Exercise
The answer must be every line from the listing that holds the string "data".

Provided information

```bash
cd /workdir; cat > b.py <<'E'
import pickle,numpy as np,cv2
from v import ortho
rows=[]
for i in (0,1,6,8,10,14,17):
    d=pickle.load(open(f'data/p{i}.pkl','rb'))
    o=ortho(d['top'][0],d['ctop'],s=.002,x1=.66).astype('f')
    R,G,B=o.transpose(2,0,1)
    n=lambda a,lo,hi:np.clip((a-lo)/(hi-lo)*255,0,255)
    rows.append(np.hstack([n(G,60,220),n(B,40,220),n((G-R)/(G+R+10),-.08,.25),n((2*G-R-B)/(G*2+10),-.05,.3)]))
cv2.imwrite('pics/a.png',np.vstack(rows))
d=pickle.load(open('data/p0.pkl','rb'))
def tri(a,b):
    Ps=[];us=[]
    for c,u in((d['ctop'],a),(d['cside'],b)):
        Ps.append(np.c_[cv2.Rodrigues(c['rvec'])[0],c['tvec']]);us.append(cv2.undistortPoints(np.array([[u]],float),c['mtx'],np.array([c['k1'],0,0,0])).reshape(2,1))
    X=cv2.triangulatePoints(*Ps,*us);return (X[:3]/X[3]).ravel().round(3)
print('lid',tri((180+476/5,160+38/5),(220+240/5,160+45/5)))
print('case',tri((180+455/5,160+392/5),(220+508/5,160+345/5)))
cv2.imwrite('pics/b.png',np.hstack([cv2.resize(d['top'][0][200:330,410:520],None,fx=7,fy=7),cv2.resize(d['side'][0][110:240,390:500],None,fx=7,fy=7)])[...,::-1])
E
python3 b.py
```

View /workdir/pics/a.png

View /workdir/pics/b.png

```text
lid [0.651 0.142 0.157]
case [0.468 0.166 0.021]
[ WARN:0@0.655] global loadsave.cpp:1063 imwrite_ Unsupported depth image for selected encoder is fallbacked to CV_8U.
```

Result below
    d=pickle.load(open(f'data/p{i}.pkl','rb'))
d=pickle.load(open('data/p0.pkl','rb'))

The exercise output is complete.